The improved thermal stability of cobalt silicide (CoSi2) becomes pivotal with the introduction of a 4F2 cell architecture, featuring a vertical pillar transistor for DRAM application. To tackle this challenge, carbon preamorphization implantation (C PAI) was employed. This study systematically investigates the effects of C PAI on both the formation and thermal stability of CoSi2, taking into account distinct cobalt deposition methods, namely, physical vapor deposition (PVD) and chemical vapor deposition (CVD). Results demonstrate that the presence of carbon delays the nucleation temperature of CoSi2 approximately 50 °C and significantly enhances the morphology and thermal stability of CoSi2 for PVD Co. These observed effects can be explained by the segregation of carbon atoms at the grain boundaries and CoSi2/Si interface. However, the introduction of carbon has a detrimental effect for CVD Co. The variations in results are attributed to variations in the deposition mechanism. This insight provides valuable considerations for optimizing the thermal stability of CoSi2s in the context of future DRAM devices.

查看原文

微信好友朋友圈 QQ好友复制链接

本刊更多论文

碳对硅化钴形成及DRAM热稳定性的影响：PVD和CVD方法的比较研究

随着4F2电池架构的引入，硅化钴（CoSi2）热稳定性的提高变得至关重要，该架构具有用于DRAM应用的垂直支柱晶体管。

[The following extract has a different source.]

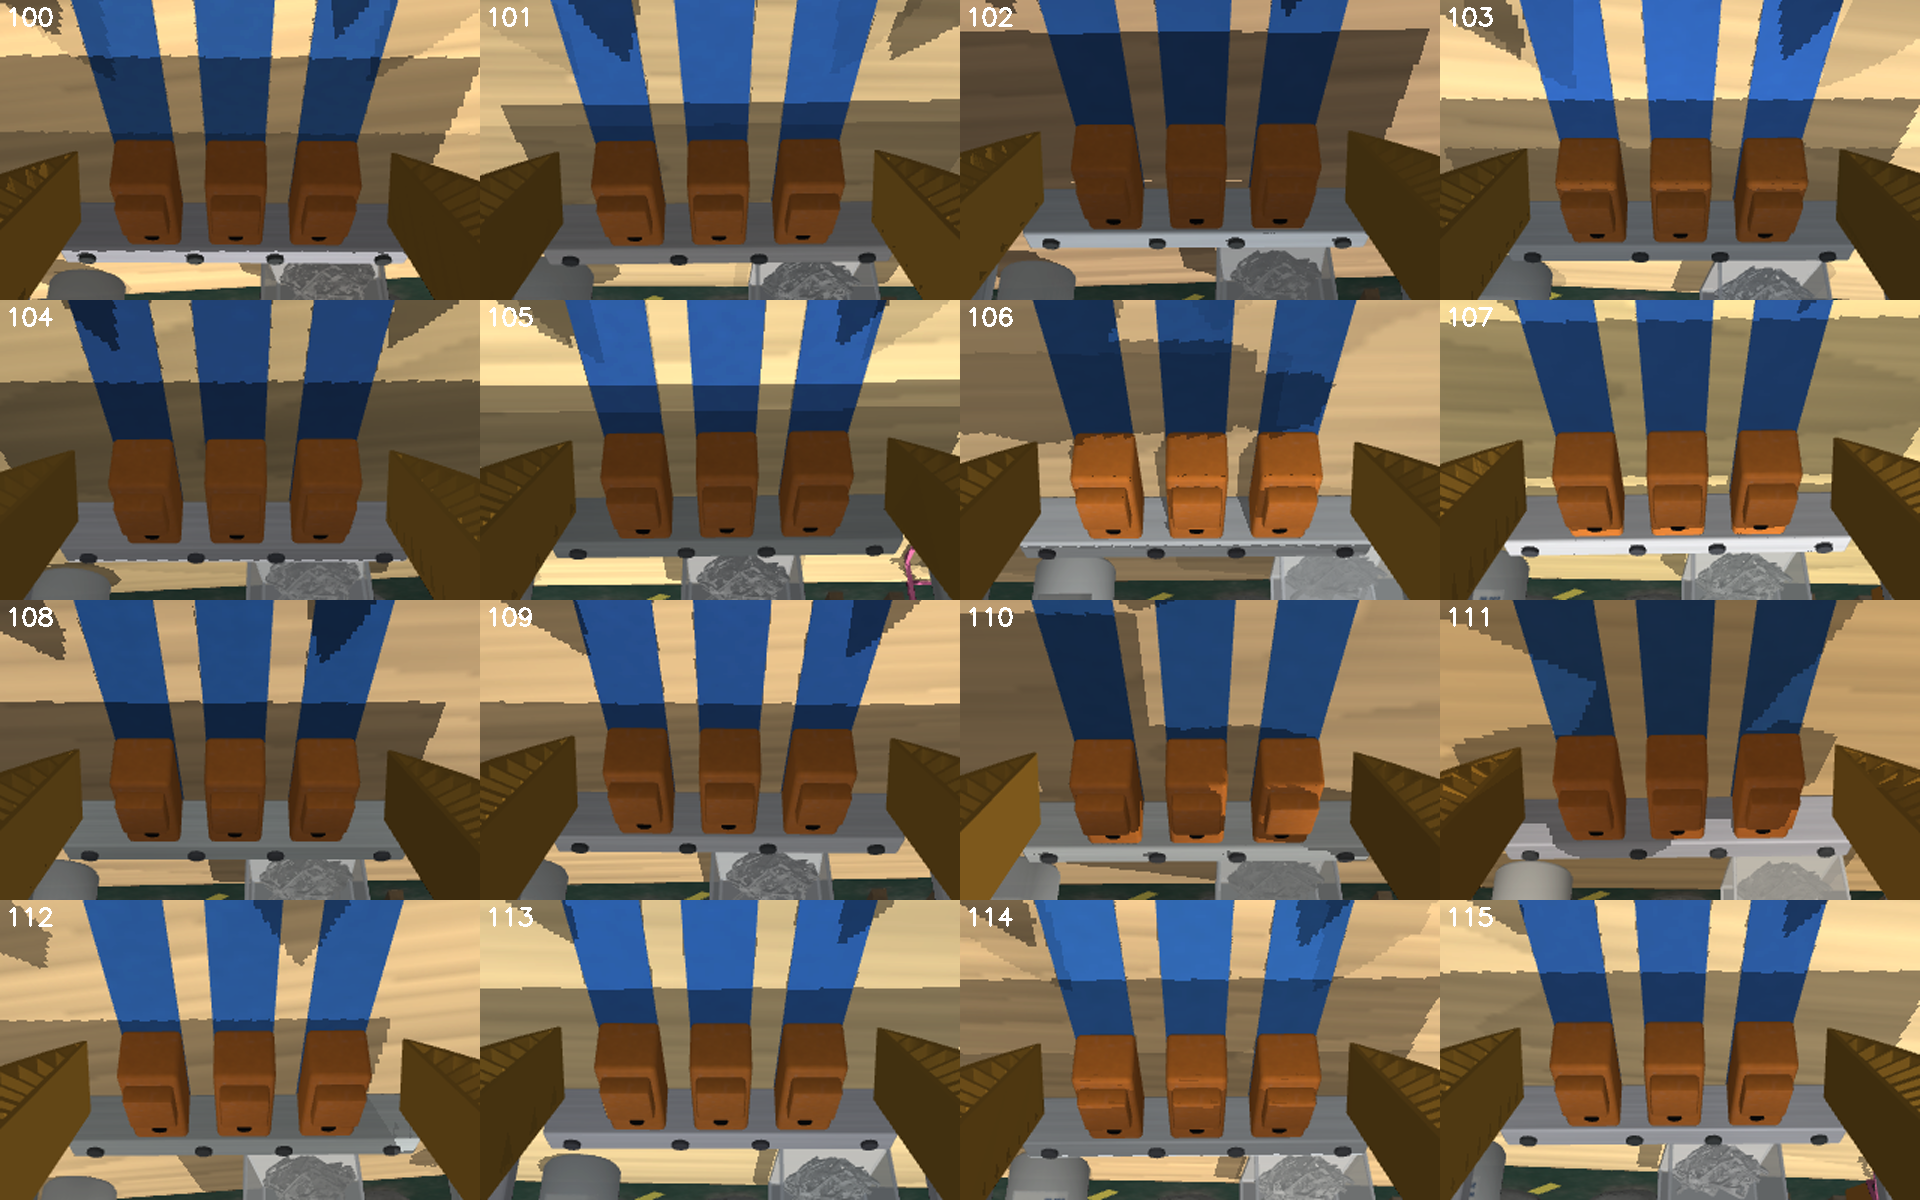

为了解决这一挑战，采用了碳预非晶化植入（C PAI）。本研究系统地研究了C PAI对CoSi2形成和热稳定性的影响，同时考虑了不同的钴沉积方法，即物理气相沉积（PVD）和化学气相沉积（CVD）。结果表明，碳的存在使CoSi2的成核温度延迟了约50℃，并显著提高了PVD Co中CoSi2的形貌和热稳定性。这些效应可以通过晶界和CoSi2/Si界面处碳原子的偏析来解释。然而，碳的引入对CVD Co有不利的影响。结果的变化归因于沉积机制的变化。这一见解为优化CoSi2s在未来DRAM器件中的热稳定性提供了有价值的考虑。

本文章由计算机程序翻译，如有差异，请以英文原文为准。

求助全文

约1分钟内获得全文去求助

来源期刊

IEEE Transactions on Electron Devices 工程技术-工程：电子与电气

CiteScore

5.80

自引率

16.10%

发文量

937

审稿时长

3.8 months

期刊介绍： IEEE Transactions on Electron Devices publishes original and significant contributions relating to the theory, modeling, design, performance and reliability of electron and ion integrated circuit devices and interconnects, involving insulators, metals, organic materials, micro-plasmas, semiconductors, quantum-effect structures, vacuum devices, and emerging materials with applications in bioelectronics, biomedical electronics, computation, communications, displays, microelectromechanics, imaging, micro-actuators, nanoelectronics, optoelectronics, photovoltaics, power ICs and micro-sensors. Tutorial and review papers on these subjects are also published and occasional special issues appear to present a collection of papers which treat particular areas in more depth and breadth.